Published September 6th 2024

Daily Brief - Why AI is able to time the market

TLDR: We have been getting a lot of questions from our users about the Toggle Leading Indicator in recent months: specifically, how has it been able to correctly anticipate the gyrations in the market starting with the spring run up and through the summer correction. Does the AI have a crystal ball, at long last?

Toggle Chart

Not really. It just works harder than anyone (and anything) else. Gone are the days when a lone analyst could fathom the ocean of data the AI can crunch. It's not just about its computational muscles; it's about connecting the dots.

A surprising amount of alpha in the market comes from putting in the hours rather than magic (or super fast trading). But because there are now many, many market analysts willing to make that sacrifice, the bar has understandably risen. Yet even the hardest working analyst has to make some choices: they can’t look at and analyze EVERYTHING. Until AI - and cloud computing - came along, making it suddenly possible to make no such compromises. The Toggle Terminal does actually look at everything.

Take the relationship between interest rates and individual securities. Rising interest rates aren't universally bad news. It also matters whether it’s the back end, or the front end of the yield curve that’s rising the most. Banks, for instance, cheer on as the yield curve gets all "bear steepened" (back end rising faster) because they generally borrow short term and lend long term. But what’s good for banks may be bad for homebuilders: expensive house financing (because 30-yr mortgage yields rocket higher) slows down demand for new construction and they’re stuck with large inventories of land.

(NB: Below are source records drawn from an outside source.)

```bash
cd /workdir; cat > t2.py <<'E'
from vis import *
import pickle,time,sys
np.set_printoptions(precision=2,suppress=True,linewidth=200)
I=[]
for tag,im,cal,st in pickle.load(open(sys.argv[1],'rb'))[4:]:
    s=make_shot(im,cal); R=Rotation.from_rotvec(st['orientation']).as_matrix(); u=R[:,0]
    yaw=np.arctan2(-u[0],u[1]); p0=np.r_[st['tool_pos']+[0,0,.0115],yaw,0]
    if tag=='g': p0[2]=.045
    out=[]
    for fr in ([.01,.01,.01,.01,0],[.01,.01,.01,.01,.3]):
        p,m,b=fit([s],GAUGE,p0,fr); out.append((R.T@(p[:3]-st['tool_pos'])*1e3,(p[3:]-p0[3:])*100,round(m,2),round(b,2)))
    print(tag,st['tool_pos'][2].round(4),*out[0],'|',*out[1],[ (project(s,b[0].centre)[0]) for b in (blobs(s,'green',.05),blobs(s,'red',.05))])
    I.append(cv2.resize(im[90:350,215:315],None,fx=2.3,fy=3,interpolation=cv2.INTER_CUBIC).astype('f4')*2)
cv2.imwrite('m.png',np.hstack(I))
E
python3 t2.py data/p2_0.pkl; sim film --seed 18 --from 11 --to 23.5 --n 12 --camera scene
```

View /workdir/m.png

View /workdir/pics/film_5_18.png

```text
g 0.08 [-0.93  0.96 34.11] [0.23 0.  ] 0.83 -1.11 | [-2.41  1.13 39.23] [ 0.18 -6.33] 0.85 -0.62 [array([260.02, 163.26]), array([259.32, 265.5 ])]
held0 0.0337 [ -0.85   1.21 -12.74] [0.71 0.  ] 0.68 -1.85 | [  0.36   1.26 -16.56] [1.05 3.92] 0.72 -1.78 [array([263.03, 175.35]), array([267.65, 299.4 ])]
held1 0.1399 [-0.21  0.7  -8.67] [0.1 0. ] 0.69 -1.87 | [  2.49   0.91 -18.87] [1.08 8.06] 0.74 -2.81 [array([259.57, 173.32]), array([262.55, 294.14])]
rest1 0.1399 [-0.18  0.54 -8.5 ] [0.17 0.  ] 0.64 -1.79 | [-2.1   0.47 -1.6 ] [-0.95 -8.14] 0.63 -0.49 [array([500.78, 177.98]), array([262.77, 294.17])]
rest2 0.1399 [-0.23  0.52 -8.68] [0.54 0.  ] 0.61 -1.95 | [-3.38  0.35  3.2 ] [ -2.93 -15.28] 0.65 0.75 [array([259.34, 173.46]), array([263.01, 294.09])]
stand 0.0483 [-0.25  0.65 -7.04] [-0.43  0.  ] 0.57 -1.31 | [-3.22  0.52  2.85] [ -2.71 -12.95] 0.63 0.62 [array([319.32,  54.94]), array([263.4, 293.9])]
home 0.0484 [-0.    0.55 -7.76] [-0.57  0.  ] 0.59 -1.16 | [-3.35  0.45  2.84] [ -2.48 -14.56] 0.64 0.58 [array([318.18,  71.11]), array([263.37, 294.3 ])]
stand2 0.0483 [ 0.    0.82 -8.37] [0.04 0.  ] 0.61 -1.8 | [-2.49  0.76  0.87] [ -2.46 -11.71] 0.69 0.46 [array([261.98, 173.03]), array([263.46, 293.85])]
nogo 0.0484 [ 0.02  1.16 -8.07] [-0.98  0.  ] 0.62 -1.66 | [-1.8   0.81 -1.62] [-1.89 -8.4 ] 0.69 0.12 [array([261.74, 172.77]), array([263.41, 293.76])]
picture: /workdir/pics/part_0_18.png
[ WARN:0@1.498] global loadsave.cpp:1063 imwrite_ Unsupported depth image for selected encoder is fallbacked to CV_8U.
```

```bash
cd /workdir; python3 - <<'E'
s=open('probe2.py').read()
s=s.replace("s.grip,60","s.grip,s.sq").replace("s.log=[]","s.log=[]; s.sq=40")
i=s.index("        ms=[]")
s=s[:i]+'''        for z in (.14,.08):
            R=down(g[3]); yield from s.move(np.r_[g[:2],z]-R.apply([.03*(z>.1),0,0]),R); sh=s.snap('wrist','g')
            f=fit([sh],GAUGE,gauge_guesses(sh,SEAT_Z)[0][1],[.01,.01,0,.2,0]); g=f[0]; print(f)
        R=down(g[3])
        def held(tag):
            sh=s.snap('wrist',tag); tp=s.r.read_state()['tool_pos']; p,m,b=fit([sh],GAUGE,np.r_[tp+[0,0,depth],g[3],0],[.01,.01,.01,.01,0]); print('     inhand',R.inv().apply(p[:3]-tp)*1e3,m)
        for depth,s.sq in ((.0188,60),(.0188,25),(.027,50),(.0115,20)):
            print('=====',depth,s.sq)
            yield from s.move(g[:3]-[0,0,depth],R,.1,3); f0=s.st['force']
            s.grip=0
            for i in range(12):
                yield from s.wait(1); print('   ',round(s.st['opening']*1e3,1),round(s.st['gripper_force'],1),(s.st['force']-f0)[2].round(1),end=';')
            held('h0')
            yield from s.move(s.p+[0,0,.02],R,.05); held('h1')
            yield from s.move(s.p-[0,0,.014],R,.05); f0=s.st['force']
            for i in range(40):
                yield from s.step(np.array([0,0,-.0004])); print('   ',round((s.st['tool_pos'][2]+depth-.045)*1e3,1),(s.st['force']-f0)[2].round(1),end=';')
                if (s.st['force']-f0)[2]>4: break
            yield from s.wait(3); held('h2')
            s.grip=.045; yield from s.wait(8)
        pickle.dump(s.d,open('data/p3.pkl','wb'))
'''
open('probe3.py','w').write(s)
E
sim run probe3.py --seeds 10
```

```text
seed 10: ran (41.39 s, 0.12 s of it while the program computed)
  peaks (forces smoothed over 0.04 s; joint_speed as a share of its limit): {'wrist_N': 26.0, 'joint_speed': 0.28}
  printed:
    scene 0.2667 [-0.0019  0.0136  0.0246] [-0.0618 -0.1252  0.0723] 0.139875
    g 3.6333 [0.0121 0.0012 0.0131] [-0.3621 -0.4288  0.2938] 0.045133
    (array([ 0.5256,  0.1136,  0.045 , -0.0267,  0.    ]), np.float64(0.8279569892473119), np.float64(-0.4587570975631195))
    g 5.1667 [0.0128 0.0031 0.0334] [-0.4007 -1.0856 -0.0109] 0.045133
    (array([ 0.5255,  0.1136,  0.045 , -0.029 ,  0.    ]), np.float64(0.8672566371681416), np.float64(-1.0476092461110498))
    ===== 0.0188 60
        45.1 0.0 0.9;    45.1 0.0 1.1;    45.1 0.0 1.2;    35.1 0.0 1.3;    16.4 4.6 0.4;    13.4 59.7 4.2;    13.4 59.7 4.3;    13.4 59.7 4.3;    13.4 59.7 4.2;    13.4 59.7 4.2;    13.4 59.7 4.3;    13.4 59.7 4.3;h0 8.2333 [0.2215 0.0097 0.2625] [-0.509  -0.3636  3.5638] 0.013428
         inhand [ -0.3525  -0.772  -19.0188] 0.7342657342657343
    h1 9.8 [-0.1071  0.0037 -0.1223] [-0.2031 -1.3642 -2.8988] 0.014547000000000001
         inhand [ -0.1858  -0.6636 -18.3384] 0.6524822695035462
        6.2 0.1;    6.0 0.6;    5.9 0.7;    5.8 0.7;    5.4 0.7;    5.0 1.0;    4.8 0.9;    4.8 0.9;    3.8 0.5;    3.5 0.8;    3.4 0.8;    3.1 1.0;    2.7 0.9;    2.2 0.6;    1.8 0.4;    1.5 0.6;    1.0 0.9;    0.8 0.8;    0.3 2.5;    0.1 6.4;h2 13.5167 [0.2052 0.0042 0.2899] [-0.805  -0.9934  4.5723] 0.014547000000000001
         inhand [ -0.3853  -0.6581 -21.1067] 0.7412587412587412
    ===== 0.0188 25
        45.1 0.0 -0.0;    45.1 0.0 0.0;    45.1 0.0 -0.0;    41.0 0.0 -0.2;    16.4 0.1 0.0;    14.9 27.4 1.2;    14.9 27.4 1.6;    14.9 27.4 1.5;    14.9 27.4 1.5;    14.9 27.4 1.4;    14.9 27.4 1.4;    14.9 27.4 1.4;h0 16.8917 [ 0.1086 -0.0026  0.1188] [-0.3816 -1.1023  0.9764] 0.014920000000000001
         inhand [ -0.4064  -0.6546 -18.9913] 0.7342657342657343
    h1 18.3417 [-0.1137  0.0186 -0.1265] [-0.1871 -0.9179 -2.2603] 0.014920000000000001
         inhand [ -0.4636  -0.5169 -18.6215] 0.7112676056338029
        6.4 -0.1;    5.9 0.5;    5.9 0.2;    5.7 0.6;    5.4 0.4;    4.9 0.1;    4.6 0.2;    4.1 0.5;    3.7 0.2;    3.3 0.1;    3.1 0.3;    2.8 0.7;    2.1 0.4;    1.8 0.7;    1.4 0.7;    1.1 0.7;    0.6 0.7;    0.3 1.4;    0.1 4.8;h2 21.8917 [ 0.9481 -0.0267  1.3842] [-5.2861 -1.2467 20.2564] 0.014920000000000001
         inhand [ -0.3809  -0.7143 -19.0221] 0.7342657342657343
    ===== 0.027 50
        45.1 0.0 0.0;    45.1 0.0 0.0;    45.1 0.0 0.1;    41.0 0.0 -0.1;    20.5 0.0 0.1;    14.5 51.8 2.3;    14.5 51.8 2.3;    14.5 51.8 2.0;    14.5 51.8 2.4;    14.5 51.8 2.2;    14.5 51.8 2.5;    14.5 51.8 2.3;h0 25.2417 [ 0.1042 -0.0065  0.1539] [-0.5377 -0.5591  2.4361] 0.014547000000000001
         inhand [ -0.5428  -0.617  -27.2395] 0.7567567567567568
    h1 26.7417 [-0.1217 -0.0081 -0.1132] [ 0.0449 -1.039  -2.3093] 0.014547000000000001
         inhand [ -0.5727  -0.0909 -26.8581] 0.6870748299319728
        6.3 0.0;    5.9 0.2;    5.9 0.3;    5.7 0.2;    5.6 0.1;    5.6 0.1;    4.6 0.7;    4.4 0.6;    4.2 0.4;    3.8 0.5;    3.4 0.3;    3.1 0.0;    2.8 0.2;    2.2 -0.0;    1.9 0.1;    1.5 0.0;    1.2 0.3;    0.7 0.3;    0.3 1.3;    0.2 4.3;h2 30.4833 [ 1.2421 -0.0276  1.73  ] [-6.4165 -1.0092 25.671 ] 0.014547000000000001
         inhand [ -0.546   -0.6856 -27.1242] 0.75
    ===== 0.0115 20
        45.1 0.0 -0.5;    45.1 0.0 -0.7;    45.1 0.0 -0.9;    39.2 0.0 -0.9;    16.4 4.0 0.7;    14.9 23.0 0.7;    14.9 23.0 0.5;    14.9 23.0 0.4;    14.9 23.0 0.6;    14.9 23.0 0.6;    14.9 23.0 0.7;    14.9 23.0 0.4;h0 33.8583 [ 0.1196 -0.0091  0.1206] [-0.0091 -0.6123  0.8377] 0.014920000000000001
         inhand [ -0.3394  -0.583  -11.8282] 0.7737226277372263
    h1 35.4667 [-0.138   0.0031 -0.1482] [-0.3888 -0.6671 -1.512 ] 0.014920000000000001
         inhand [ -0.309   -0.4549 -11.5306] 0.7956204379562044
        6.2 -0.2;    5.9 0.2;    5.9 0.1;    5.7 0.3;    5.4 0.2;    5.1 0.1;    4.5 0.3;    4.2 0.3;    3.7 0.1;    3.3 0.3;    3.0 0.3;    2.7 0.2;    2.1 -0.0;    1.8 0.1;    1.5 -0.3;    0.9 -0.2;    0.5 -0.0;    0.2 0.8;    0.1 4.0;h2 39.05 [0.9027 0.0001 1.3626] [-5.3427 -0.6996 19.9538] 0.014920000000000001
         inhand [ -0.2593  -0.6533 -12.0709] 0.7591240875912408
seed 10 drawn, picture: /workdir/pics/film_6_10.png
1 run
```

Or let’s instead look at the buy-the-dip approach, scanning “biggest mover” screens. An enticing 5% dip might scream "buying spree" for one stock but could signal an impending nosedive for another. Buying NVDA down 10% has been a good strategy. Nikola (NKLA) was a sell even at -20, moving down even faster than its trucks rolling down the hill in the fake demo. Spotting these nuances? It takes a thorough analysis of the individual stock’s price history to make an educated guess about its behavior under pressure.

TL;DR, tools like the Toggle Terminal will endow investors with a new superpower. It won’t complete the entire market puzzle - the machinery is far too complex for that - but it hands us enough pieces that fit to make the rest just a little bit easier.

Market Movers: Sectors response to a bearish TLI

Here are the historically best and worst performing US sectors on 1-month horizon, when the TLI has historically been bearish:

Top 3

  1. S&P Energy: 2.81%
  2. S&P Financials: 1.47%
  3. S&P Real Estate: 1.12%

Bottom 3

  1. S&P Consumer Discretionary: -1.79%
  2. S&P Utilities: -0.98%
  3. S&P Materials: -0.64%

Earnings Spotlight: Oracle reports on Monday

Oracle (ORCL)

Oracle (ORCL) is set to report its earnings next week, following a strong 2024 performance driven by its cloud business.

Investors are particularly focused on whether Oracle can maintain its growth momentum, especially in its Oracle Cloud Infrastructure (OCI) division. Shares have surged over 30% this year, fueled by OCI's role in the company’s transition from on-premises software to cloud-based services.

Analysts expect Oracle's adjusted earnings for the quarter to rise 12% year-over-year to $1.33 per share, with revenue projected to increase 6.3% to $13.2 billion. A key focus will be OCI's growth rate, which saw a 42% increase last quarter. However, challenges remain, such as building AI-capable data centers to meet rising demand.